The fight scenes were pathetic. Sure, the "minion" villains known as The Hidden were cool. But the fighting scenes with them did not excite me. In action movies, nothing's new these days when it comes to fight scenes. But one should at least make it either interesting or at least sensible for the audiences to get a sense of response. Many of the fight scenes in this movie makes you end up mumbling "Huh?", "What?!" or "Anu tu ya kuno?!" It's as if some characters were too dumb to stand and wait for a punch to hit them. Giving it credit, the film does make the effort to breakthrough with some kind of originality (with scenes like how he beat his enemy made out of the wind), the problem is, they don’t really convince me, as far as I’m concerned anyway.

CGI or Computer animation is this movie's main Ace card.

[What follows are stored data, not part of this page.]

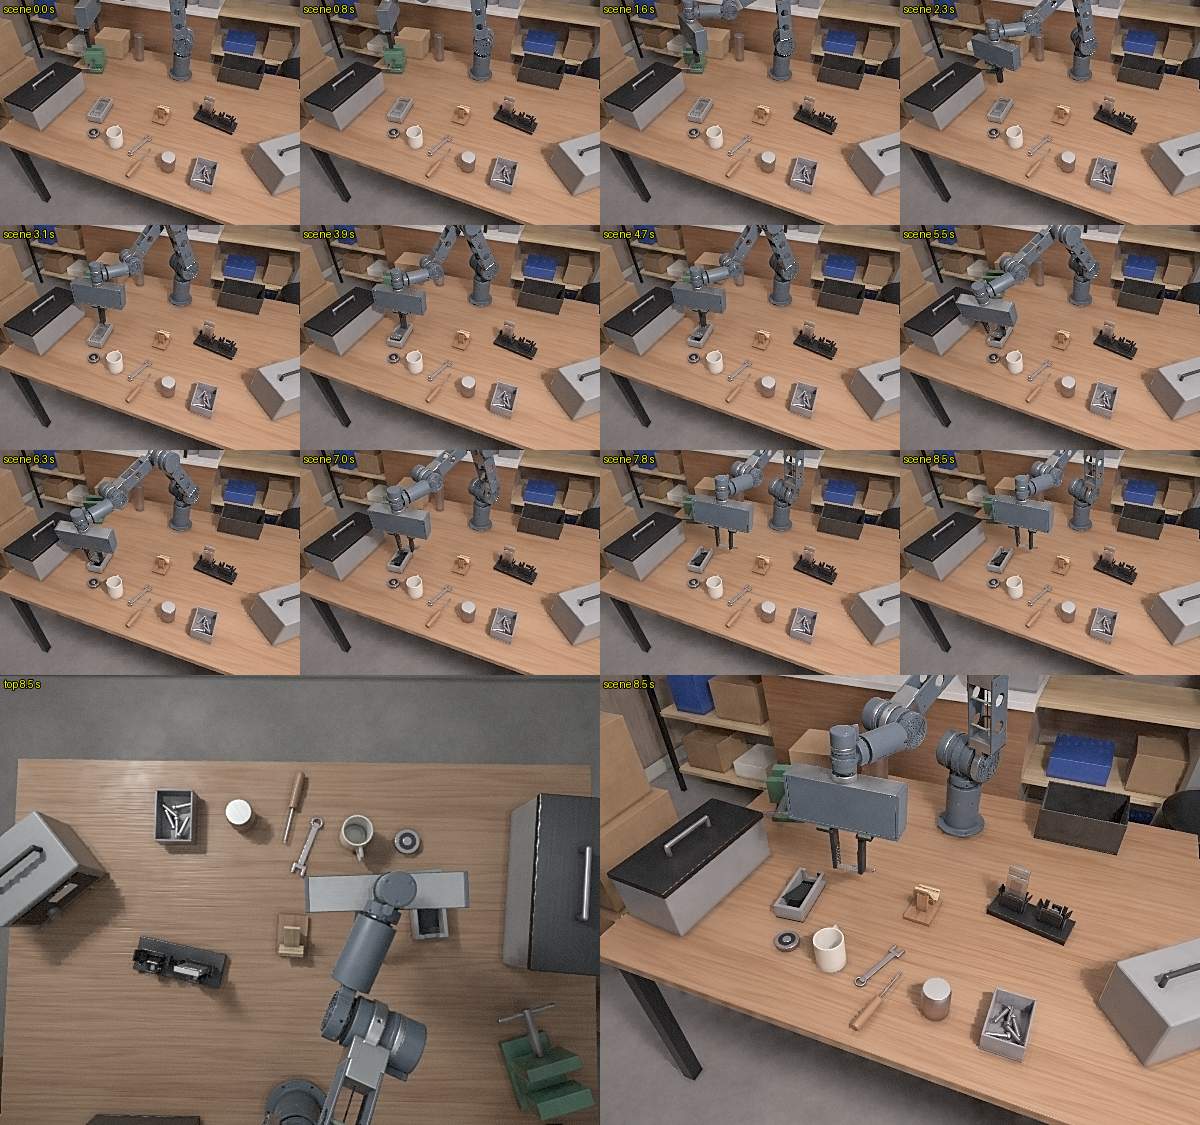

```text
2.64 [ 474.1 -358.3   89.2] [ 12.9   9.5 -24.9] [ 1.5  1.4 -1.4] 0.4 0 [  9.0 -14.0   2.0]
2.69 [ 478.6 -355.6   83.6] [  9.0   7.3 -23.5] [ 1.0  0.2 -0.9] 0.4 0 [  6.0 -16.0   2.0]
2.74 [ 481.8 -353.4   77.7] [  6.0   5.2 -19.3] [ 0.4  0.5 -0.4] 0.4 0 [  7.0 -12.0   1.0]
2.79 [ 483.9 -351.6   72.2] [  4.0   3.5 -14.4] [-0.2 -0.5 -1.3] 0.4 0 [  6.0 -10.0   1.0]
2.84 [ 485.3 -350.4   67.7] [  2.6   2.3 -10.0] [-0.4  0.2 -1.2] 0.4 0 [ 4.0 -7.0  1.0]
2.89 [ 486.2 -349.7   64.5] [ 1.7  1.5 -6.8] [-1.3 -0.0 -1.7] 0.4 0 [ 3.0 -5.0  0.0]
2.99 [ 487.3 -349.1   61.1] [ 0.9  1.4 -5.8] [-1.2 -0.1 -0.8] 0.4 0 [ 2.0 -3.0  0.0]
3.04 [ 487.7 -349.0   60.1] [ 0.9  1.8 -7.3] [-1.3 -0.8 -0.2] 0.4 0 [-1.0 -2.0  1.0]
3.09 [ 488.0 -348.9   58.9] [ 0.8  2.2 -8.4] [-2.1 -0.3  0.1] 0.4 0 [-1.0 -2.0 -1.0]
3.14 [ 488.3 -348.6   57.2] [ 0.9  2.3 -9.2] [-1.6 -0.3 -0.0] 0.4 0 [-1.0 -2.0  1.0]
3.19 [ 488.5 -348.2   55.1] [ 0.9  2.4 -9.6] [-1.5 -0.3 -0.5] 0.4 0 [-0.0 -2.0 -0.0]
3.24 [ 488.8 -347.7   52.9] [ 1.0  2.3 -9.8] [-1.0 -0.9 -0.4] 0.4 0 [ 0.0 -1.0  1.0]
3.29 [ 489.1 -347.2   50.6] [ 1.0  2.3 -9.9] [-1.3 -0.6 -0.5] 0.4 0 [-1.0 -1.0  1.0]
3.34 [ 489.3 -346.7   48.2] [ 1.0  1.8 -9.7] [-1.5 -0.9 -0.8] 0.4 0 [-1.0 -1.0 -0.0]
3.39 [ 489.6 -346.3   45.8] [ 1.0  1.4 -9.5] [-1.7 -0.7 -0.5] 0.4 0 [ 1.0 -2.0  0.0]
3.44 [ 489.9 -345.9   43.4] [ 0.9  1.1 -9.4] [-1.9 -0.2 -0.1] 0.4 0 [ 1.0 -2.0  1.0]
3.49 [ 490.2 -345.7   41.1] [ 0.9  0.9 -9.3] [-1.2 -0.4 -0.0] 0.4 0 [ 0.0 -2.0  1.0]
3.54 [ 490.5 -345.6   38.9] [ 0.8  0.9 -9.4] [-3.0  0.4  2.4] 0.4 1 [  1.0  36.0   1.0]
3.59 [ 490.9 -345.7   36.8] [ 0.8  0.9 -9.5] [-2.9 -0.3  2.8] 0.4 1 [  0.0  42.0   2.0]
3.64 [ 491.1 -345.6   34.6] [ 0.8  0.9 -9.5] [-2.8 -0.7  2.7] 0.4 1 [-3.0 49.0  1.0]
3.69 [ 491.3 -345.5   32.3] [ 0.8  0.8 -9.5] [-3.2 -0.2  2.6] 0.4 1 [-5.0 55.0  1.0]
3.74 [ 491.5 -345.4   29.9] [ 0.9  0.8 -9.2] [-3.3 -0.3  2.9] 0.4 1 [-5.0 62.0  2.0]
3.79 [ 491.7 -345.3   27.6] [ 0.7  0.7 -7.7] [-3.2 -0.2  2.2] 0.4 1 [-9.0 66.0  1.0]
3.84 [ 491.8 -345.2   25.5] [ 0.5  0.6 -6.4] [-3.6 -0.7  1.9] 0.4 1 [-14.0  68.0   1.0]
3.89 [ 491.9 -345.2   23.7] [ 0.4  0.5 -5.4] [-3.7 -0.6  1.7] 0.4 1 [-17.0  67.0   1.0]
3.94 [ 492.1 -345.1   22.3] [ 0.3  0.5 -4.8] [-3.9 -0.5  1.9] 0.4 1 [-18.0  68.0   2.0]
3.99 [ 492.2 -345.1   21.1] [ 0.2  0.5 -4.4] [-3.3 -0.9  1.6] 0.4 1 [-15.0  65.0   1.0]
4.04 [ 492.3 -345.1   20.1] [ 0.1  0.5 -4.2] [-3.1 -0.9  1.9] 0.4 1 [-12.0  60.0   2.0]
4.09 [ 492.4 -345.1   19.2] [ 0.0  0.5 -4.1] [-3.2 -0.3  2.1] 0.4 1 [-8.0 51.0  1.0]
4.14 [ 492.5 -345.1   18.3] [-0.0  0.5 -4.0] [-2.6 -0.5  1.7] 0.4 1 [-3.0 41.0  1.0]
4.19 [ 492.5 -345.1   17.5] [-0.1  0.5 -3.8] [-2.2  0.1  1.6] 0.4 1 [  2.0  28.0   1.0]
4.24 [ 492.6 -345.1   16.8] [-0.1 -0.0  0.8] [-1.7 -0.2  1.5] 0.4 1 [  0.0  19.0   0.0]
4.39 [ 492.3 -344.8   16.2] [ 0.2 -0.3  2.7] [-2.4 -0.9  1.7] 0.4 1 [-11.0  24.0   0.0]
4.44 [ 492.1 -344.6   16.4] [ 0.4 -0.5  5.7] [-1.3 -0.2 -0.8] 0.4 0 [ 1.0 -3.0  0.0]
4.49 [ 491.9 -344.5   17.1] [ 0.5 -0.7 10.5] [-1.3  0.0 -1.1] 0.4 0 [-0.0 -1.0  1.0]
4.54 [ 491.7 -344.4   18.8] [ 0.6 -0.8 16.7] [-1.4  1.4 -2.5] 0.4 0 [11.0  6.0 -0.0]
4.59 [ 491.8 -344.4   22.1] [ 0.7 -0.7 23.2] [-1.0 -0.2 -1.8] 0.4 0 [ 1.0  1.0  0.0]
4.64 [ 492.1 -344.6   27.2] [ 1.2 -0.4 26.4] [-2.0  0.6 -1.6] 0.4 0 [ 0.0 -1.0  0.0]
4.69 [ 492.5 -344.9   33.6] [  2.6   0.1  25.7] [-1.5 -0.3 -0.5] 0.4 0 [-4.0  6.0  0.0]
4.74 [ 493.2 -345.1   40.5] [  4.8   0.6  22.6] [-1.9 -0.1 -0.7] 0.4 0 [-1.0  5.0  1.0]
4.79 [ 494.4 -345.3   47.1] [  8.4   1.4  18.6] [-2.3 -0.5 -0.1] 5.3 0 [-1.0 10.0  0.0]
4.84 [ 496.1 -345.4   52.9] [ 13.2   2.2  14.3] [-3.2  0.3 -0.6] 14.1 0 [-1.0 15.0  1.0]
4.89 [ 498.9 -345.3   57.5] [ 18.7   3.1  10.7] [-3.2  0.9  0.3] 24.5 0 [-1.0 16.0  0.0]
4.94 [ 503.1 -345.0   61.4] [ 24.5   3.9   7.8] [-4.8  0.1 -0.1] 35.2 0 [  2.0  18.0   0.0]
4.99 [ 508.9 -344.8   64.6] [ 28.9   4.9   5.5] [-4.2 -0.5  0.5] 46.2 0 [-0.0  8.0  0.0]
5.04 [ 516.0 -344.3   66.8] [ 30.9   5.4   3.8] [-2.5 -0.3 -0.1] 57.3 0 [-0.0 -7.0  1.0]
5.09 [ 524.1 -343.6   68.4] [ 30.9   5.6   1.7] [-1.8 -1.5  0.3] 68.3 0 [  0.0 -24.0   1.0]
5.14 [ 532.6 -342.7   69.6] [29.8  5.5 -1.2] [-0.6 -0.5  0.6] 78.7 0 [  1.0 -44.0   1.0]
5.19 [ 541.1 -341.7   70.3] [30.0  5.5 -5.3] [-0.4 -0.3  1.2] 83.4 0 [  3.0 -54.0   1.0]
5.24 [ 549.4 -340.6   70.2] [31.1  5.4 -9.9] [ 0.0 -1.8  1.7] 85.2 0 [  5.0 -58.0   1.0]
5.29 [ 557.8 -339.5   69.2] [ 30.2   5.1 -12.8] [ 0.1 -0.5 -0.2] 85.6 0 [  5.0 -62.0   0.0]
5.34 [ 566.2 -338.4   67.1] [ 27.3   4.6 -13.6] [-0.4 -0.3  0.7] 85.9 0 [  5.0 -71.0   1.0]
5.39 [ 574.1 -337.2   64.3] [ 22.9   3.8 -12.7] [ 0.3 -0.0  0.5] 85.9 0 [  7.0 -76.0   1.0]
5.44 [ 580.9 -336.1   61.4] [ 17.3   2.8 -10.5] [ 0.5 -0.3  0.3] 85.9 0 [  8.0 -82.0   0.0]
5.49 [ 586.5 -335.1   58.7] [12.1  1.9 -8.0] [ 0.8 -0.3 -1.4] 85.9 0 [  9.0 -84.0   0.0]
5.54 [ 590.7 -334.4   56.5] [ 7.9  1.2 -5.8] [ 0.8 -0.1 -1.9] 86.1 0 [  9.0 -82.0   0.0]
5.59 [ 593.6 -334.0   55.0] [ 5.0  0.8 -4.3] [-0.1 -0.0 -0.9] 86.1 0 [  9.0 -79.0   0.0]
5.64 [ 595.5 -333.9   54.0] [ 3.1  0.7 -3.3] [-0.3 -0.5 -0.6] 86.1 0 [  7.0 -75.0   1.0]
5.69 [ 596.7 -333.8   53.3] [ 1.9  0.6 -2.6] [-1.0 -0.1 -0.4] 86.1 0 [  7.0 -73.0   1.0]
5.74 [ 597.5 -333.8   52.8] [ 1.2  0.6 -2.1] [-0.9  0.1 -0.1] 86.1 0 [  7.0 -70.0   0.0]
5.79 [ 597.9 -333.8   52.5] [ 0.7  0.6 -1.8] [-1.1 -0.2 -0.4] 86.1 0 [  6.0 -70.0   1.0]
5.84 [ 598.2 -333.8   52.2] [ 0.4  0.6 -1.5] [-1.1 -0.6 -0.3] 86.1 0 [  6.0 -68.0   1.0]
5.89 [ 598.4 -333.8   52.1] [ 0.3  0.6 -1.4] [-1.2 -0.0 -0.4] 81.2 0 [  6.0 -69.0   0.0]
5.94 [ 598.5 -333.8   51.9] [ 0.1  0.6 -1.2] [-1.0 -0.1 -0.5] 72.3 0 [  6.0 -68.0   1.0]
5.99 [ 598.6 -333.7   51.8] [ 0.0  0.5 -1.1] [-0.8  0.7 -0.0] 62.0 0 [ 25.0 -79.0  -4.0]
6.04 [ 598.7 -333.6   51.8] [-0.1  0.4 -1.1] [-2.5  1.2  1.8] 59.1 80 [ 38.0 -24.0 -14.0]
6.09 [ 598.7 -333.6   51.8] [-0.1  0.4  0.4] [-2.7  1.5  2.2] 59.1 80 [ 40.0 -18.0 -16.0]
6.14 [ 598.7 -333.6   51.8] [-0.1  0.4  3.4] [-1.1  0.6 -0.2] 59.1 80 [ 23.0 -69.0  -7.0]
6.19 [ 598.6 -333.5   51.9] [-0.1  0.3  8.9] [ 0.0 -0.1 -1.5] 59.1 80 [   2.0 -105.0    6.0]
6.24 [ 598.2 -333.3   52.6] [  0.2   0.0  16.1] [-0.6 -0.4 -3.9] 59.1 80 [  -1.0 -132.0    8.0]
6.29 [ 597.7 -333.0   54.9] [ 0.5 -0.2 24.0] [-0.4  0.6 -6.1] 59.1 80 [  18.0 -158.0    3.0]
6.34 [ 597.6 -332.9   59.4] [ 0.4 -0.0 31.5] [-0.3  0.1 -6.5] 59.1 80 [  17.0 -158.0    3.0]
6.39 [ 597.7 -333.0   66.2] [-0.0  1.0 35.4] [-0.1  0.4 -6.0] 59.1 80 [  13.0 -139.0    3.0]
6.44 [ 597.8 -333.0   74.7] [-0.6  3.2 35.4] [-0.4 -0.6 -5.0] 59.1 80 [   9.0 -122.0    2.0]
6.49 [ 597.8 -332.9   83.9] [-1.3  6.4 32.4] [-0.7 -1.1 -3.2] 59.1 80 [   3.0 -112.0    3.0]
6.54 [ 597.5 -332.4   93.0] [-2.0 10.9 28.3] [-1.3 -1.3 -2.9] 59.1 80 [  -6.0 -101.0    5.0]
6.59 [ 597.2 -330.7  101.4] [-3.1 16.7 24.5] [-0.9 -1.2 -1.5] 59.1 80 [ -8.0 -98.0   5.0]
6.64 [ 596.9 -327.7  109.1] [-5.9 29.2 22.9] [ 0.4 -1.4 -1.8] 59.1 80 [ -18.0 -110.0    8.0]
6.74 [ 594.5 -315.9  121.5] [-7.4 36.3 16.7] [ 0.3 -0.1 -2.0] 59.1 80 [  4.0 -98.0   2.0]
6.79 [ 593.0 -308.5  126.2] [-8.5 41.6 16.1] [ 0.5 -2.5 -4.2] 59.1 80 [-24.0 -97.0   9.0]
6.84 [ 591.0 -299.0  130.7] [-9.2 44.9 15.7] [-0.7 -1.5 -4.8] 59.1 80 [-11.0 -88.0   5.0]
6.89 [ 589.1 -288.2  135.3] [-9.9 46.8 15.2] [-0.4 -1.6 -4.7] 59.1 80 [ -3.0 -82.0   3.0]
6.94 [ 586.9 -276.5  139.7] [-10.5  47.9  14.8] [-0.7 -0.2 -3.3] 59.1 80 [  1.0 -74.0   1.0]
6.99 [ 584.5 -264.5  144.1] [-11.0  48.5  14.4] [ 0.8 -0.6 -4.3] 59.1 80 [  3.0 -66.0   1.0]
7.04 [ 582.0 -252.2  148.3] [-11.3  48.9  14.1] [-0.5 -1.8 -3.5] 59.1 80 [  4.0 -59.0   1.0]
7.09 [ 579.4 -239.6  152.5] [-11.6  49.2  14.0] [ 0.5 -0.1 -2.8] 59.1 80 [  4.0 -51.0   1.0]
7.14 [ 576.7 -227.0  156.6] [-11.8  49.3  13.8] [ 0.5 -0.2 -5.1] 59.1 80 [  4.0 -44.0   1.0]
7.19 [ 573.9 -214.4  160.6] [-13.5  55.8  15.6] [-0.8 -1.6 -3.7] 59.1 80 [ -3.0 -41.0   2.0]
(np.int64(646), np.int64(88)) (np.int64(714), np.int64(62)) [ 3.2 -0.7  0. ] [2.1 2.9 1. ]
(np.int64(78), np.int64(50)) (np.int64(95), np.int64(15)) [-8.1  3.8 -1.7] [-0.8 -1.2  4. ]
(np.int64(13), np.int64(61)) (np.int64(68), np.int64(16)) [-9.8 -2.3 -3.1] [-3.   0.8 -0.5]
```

The thing which it heavily relies to. But one should not really be strict in CGI judgment because in the long run, this technology will get old. It is actually how a film uses its technology to create a good movie. Ghost Rider may have fabulous CGI, but there isn’t too much innovative and impressive scenes for it to be a step ahead of the usual eye candy.

I cannot deny that there were moments when this movie made me laugh and cheer. But overall, it was a failure, that will stand aside other disappointing classics such as Blade Trinity, Daredevil, and a bit better than that awful Spawn movie adaptation. Oh well, I hope a sequel with a new director could redeem it.